Poppy stopped herself, too late. Listen to her, blabbering her deepest insecurities—to someone who had already made it perfectly clear he thought she was a na?ve con-artist peddling lies.
“Anyway, thanks for this. I needed to get my mind off everything.” She opened the door and got down, wanting to put as much distance as possible between herself and that confession, but Cooper followed, shutting off the engine to walk her to the door.
“Maybe that’s your question,” he said finally.
Poppy turned. “How you can keep believing in something, even when you don’t have any proof it’s going to work out,” he explained.
“And what about if you believe it?” he added.
“If you think you have everything, and it doesn’t work out.
Are you supposed to just do it all over again, like nothing ever happened?
Offer up your heart for someone to stomp all over because, what, they might be the real one this time? ”
Poppy saw the emotion flashing across his features, then he shrugged, looking self-conscious. “Or, something like that. What do I know?”
“No . . . you’re right,” she said slowly.
She was wondering if her faith in happily-ever-after would ever be rewarded—or if she was just a foolish romantic for hanging onto that dream.
Well, plenty of her readers could relate to that dilemma.
And what Cooper said about starting over .
. . that was the real risk. The highest stakes of all.
To love, even when you’d been hurt before.
Even when you knew the price of watching it all fall apart around you.
For the first time in months, Poppy felt a shiver of inspiration.
Cooper was right. The story had been inside her all along.
She’d been holding back, not wanting to throw all her personal issues onto the page, but maybe that was the only choice.
Write through her fears and insecurities, and see if she could find the answers that way.
Relief crashed over her. She wasn’t doomed, after all.
“Thank you!” Poppy threw her arms around Cooper, smothering him in a hug. “Seriously, thank you!”
Cooper froze, clearly surprised. For a moment, his body was solid against hers, and even separated by their layers of bulky winter wear, Poppy could swear she felt the heat from his body, all the way to her bones.
Her breath caught. They were back on her porch, the place it had happened. Only this time, she knew what was coming.

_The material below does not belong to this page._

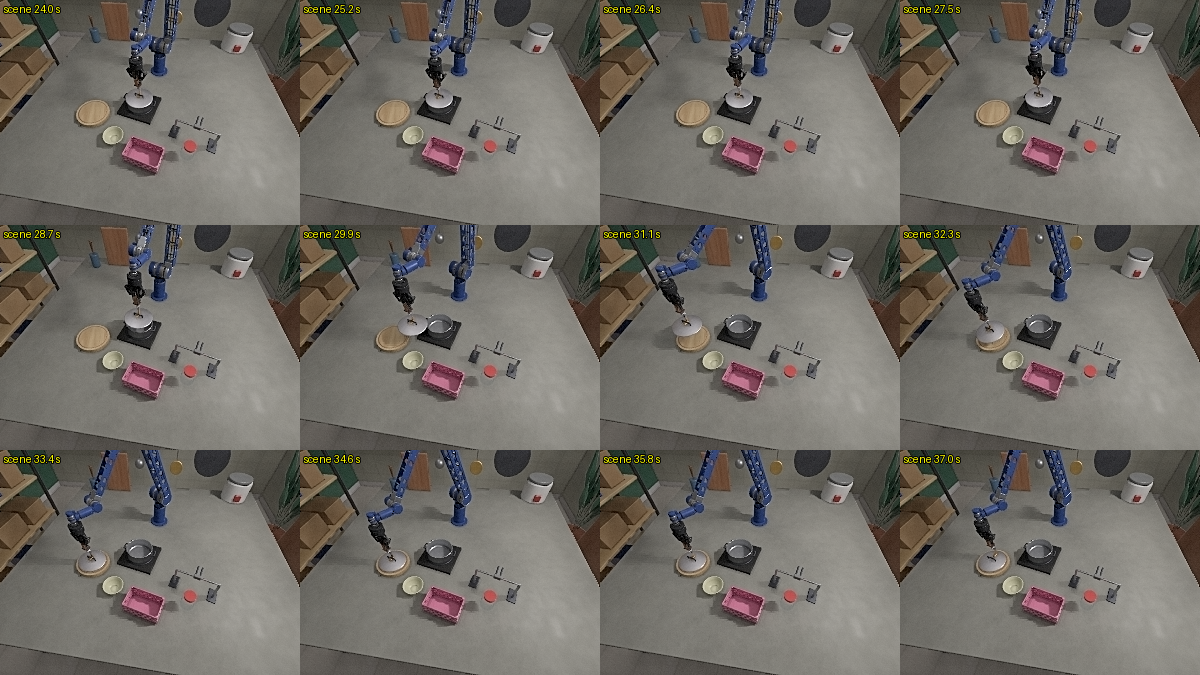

She knew how good it would be to taste his lips again.
Releasing him, Poppy slowly stepped back to solid ground. She caught his eyes, and she could see it there: the same desire that was singing in her veins. A low heat burning, ready to flare brighter in the dark.
Oh God. This was it. Time seemed to slow as she parted her lips and took a breath, and leaned in to—
“I’ll see you then.”
She felt the gust of cold air replacing his nearness as Cooper stepped back. He jammed his hands in his coat pockets, looking at the ground. “Good luck with the writing,” he said gruffly, then turned and hurried back to his truck before she could get a word out.
Poppy quickly turned and let herself in, slamming the door shut behind her. She sank back against the solid wood and took a trembling breath.
What just happened there?
Nothing. A whole lot of nothing—exactly the way it should be, she reminded herself.
She hadn’t come here to get entangled in romantic drama with Cooper, she was here to leave all of that behind her and work.
And for the first time in too long, Poppy finally had words dancing in her brain, sentences waiting on the tips of her fingers.
No more distractions, however tempting.
She grabbed her computer, turned on the study light, and got to work.